The finding also gives astronomers confidence that earlier indirect measurements may have been broadly reliable. If QSO1’s direct mass matches the earlier estimate, then some assumptions used for other early black holes may still work. That matters because thousands of early black hole candidates are now part of the Webb-era cosmic census.
A Galaxy With Almost No Stellar Debris
Webb measured more than motion. The NIRSpec IFU also mapped the chemical makeup of the gas in QSO1. That composition turned out to be almost as important as the mass measurement.
The gas is dominated by hydrogen and helium. It contains very little of the heavier elements that astronomers call metals. In astronomy, metals include elements such as oxygen, carbon and iron. These elements are forged inside stars and scattered into space when stars shed material or explode.
QSO1’s metallicity is less than 0.5% of the Sun. That makes it one of the most pristine galactic environments ever measured. Such a low metal content suggests that the object had seen very little star formation before Webb observed it.
This chemistry strengthens the case that the black hole did much of the early growing before a substantial galaxy of stars surrounded it. A star-rich galaxy would have left more chemical fingerprints. QSO1 instead looks like a compact gas system wrapped around a massive central black hole.

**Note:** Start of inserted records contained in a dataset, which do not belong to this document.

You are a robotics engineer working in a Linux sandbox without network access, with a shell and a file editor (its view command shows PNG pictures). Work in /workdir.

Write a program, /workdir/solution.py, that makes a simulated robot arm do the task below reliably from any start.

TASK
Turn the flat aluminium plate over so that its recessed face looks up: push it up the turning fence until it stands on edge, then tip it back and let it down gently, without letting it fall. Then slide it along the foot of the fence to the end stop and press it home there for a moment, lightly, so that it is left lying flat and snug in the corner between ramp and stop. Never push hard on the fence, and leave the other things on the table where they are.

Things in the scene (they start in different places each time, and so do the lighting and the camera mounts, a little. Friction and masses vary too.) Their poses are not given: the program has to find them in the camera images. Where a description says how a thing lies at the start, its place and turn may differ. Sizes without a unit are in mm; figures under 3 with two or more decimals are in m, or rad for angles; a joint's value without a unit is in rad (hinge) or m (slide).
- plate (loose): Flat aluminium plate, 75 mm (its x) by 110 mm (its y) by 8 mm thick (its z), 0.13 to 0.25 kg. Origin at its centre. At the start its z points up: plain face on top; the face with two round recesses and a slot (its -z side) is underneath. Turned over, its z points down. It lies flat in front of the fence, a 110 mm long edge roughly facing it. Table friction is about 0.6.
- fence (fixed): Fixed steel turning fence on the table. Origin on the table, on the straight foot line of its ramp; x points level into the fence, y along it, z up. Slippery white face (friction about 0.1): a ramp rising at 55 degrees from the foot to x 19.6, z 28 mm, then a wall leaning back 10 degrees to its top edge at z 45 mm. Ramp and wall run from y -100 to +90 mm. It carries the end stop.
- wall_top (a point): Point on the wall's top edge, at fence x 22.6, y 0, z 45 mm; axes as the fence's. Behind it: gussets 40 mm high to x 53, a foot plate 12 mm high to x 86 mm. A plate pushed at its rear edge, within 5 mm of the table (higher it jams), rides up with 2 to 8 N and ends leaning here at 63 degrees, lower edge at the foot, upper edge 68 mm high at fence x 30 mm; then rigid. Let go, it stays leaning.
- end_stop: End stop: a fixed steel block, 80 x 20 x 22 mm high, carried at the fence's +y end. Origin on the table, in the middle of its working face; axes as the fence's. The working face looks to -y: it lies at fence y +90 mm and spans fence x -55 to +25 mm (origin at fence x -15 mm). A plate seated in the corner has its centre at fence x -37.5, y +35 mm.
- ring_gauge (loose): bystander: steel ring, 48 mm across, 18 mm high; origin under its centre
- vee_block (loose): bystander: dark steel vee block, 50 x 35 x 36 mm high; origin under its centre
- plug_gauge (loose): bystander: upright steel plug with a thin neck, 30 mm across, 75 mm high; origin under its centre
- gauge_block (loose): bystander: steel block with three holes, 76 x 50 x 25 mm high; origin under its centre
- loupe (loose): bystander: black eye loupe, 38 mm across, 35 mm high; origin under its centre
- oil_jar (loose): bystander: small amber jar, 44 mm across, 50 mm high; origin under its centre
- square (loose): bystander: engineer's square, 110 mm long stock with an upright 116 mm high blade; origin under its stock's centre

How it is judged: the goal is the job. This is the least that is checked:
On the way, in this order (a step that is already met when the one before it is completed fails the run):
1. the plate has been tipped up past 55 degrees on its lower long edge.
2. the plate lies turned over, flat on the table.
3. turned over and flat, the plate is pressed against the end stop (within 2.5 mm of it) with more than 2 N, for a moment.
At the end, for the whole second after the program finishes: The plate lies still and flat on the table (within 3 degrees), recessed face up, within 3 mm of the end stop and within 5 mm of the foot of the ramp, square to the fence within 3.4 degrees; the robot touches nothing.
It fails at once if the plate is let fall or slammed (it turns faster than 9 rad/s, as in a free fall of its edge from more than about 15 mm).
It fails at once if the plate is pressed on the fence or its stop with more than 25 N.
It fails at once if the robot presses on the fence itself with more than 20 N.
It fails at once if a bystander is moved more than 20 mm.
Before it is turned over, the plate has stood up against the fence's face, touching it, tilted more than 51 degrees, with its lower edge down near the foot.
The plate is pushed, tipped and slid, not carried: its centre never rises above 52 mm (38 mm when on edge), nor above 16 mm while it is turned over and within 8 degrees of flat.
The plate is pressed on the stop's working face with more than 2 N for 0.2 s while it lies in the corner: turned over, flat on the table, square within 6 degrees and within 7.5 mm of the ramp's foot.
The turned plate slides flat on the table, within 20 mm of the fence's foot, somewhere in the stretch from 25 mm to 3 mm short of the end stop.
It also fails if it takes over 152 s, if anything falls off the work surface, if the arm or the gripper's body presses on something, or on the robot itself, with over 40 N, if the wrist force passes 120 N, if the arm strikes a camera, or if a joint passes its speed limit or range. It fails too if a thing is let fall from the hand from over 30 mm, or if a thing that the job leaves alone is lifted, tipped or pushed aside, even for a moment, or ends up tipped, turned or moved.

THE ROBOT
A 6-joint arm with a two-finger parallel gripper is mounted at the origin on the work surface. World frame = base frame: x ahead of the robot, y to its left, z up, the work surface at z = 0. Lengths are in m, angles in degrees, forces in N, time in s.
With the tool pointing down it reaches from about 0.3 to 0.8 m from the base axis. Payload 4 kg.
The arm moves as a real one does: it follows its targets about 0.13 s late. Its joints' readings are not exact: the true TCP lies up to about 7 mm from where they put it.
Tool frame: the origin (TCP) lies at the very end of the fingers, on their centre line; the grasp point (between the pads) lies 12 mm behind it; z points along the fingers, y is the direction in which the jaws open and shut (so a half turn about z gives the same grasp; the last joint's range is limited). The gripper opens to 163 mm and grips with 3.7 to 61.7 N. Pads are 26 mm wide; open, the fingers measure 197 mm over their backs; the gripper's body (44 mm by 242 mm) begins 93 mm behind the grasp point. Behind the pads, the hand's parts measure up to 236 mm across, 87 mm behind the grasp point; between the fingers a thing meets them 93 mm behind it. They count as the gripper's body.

The result paints a vivid picture. A huge black hole sits in a small early object made mostly of primordial gas. The surrounding galaxy appears underbuilt compared with the black hole at its heart.
Why This Changes Black Hole Origins
Supermassive black holes are common in the centers of large galaxies today. The Milky Way has one called Sagittarius A*. Many galaxies contain even larger central black holes, with masses reaching millions or billions of Suns.
The puzzle comes from timing. Webb and other observatories have found massive black holes in the early universe. If they began as the remnants of ordinary massive stars, they would need to feed and merge extremely quickly to reach such sizes in a few hundred million years.
QSO1 points toward a different early path. The black hole seems to have been born large, either as a primordial black hole associated with conditions near the beginning of the universe or as a direct collapse black hole formed from a giant cloud of gas.
Both ideas have been discussed for years. Primordial black holes would come from dense regions in the very early universe. Direct collapse black holes would form later, when an enormous gas cloud collapses into a black hole seed far larger than a stellar remnant.
The Webb data do not settle which path produced QSO1. They do show that the black hole’s mass is difficult to explain through slow growth from small seeds. That is why the discovery carries so much weight for theories of cosmic structure.
The Search for More Early Black Hole Seeds
The team suspects that objects like QSO1 were present in meaningful numbers during the early universe. Little Red Dots may represent a broader phase in which massive black holes were gathering gas before their host galaxies fully developed.
Researchers are now analyzing similar objects to see whether QSO1 is part of a wider pattern. If more Little Red Dots show the same mix of huge central masses, pristine gas and compact sizes, astronomers will have stronger evidence that black holes sometimes lead galaxy growth.
Webb is especially well suited for this work. Its infrared vision can reach light stretched by cosmic expansion. Its spectroscopy can reveal both motion and chemistry in objects that formed when the universe was only a small fraction of its present age.
The next step is comparison. Astronomers need to measure more early black holes in the same careful way. Direct gas-motion measurements can show whether the extreme mass ratio in QSO1 is rare or part of a larger population.
For now, Abell2744-QSO1 stands as one of Webb’s clearest glimpses of a black hole seed in the making. It may be showing astronomers an early chapter in which a black hole formed first, then began building a galaxy around itself.